Researchers have discovered a new approach to examining changes in the DNA replication process in laboratory conditions, utilizing genetically modified yeast. This innovative method provides a clearer perspective compared to existing drug-based techniques used to investigate cell cycle arrest, an essential mechanism for addressing cancer and genetic disorders.
Researchers at Colorado State University have discovered a new method to examine changes during the DNA replication process in lab environments by using genetically modified yeast.
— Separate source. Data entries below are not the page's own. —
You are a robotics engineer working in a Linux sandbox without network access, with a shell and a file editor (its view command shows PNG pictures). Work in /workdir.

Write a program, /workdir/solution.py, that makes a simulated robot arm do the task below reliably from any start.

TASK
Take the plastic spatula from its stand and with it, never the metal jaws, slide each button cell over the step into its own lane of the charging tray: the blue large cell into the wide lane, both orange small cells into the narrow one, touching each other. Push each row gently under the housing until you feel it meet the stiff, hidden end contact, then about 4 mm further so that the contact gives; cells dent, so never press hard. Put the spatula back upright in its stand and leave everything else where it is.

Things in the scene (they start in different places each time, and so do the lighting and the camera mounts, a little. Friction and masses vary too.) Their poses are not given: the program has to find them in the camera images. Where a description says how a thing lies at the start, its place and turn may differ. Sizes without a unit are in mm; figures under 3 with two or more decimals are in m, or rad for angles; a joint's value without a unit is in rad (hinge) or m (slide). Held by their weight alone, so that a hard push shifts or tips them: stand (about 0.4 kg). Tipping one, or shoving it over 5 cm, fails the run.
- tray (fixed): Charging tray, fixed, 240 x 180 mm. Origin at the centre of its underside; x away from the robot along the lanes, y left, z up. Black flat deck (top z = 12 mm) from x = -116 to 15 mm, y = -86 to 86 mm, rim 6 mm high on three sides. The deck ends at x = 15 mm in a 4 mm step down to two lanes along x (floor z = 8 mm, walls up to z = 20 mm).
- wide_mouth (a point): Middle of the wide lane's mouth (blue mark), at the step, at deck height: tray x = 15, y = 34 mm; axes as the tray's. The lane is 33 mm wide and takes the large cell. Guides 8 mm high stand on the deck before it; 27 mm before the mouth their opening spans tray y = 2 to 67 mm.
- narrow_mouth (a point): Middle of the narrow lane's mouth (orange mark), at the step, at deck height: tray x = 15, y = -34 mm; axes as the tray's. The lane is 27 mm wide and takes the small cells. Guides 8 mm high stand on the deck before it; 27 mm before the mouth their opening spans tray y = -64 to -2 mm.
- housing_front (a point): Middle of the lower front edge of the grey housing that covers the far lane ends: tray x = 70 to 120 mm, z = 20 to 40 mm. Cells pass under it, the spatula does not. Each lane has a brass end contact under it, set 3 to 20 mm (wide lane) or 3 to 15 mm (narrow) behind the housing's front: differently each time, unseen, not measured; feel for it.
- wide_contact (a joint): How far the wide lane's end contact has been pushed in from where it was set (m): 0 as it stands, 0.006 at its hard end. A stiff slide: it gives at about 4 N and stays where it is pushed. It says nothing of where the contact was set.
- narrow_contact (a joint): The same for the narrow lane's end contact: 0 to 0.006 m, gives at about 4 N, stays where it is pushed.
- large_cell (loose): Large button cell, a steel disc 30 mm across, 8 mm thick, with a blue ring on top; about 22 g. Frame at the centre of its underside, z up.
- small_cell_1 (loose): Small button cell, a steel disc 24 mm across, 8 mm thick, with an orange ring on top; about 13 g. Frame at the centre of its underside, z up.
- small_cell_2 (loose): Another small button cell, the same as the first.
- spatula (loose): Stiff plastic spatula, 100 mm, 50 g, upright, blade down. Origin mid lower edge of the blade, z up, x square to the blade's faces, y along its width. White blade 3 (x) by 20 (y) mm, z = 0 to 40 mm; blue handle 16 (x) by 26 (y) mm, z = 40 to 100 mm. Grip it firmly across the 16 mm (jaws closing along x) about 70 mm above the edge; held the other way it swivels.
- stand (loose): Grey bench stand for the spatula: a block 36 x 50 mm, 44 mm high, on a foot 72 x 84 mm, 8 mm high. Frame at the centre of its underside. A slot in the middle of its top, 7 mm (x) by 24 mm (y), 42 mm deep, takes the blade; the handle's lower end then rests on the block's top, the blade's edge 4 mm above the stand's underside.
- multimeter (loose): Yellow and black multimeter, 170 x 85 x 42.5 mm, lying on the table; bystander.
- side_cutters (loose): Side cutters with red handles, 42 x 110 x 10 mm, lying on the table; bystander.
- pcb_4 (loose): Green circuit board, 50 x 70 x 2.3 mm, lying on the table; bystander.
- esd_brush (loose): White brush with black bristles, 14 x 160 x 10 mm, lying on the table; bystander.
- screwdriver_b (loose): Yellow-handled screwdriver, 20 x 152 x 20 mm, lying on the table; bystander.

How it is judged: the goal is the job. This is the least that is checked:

This approach offers a clearer perspective compared to current drug-based techniques employed to explore cell cycle arrest, which is a crucial mechanism for treating cancer and genetic disorders.
The results of this research were shared in the Proceedings of the National Academy of Sciences and were spearheaded by Assistant Professor Grant Schauer from the Department of Biochemistry and Molecular Biology at CSU. The study centers around hydroxyurea, a chemotherapy drug often used in clinical settings for cancer treatment, as well as in research where it halts cell development cycles for examination. This halting enables researchers to delve deeper into the complex method of DNA replication that occurs in cells prior to division.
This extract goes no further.